Michael Cassidy is the Chair of the firm’s Health Care Practice Group. For more information on this topic, please contact Mike at 412.594.5515 or via e-mail at mcassidy@tuckerlaw.com.
 



Patent Pointers: “Prior Art” Search

 

People often have ideas for new products or ways of doing things that are better than currently exist, but they are unsure whether their idea is patentable and, if it might be, how best to get that protection.

This article provides a basic overview if you think your product or idea might be eligible for patent protection. Generally, patent protection may be sought for new methods of doing things, new articles of manufacture or new compositions of matter. The patent system was set up to reward inventors for sharing their innovations with the world by giving the patent owner the right to stop others from practicing that which is taught in their patent. While patent protection generally lasts only for twenty years from the date of first application, the right patent in a hot industry can be quite lucrative for an inventor if obtained and licensed properly.


To be eligible for patent protection, an inventor needs to come up with an original and useful product or way of doing something that has not been done before. In legal terms, this new article of manufacture, composition of matter or process must be “new, useful and non-obvious” in light of the current state of the art in the relevant field.
Prior to filing for patent protection, assuming your invention fits within the statutory description of patentable things, you should perform a thorough “prior art” search. For example, you will need to know:

Is there anything similar to your idea on the market already?

A good first step in determining whether your idea complies with the novelty requirement under U.S. patent law
is to scour the marketplace to determine whether someone else is already selling your product or using your process. We often counsel clients to look at trade magazines and catalogs, but the internet is also a good initial mechanism for determining whether your particular idea is new or original. This so-called prior art market search, however, serves a dual purpose. While you are looking to see if your invention is already being sold, make a note of those companies that you believe manufacture products that are either similar to yours or could be the predecessor to your invention. These notes will come in handy later when you are trying to license your invention.

Has your invention been patented already?
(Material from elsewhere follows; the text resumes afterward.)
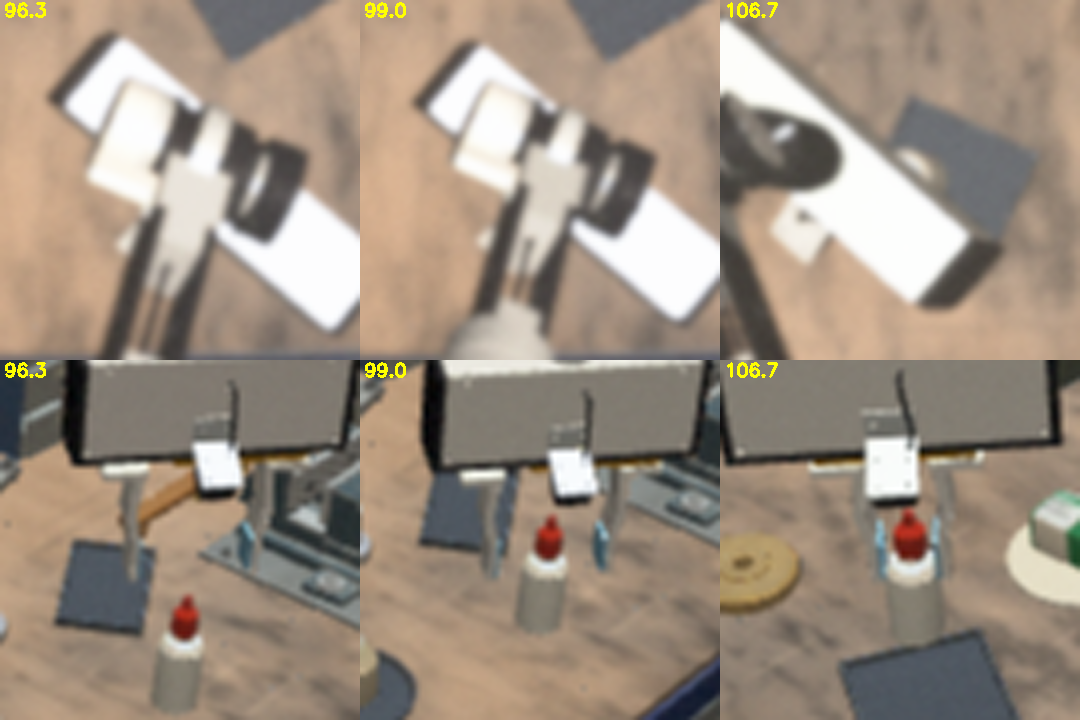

Assuming your initial market search shows that your product is not already being sold, you should consider having a professional search agency perform a review at the patent office to determine whether or not there are any “prior art” patents which cover your invention. Essentially, this search will turn up all patents that the search agency deems relevant and/or similar to the process or design you disclose to them.
Inventors are often surprised to find that an invention has been patented by someone else, but does not exist in the marketplace. While there are a host of reasons why this might be so, it does not nullify the other party’s patent rights. Unlike trademarks and service marks, patent protection is not dependent upon actual use in the marketplace. Ownership of patent rights is sufficient to block others from practicing the invention.


If your prior art search turns up something that is similar to your invention, you should take careful note of the differences and consider whether those differences produce a result that someone skilled in that particular area of technology would consider surprising or unexpected. Then, you should consider consulting a patent attorney to assist you in evaluating your invention further. In our next newsletter, we will explore the next steps in the patent process.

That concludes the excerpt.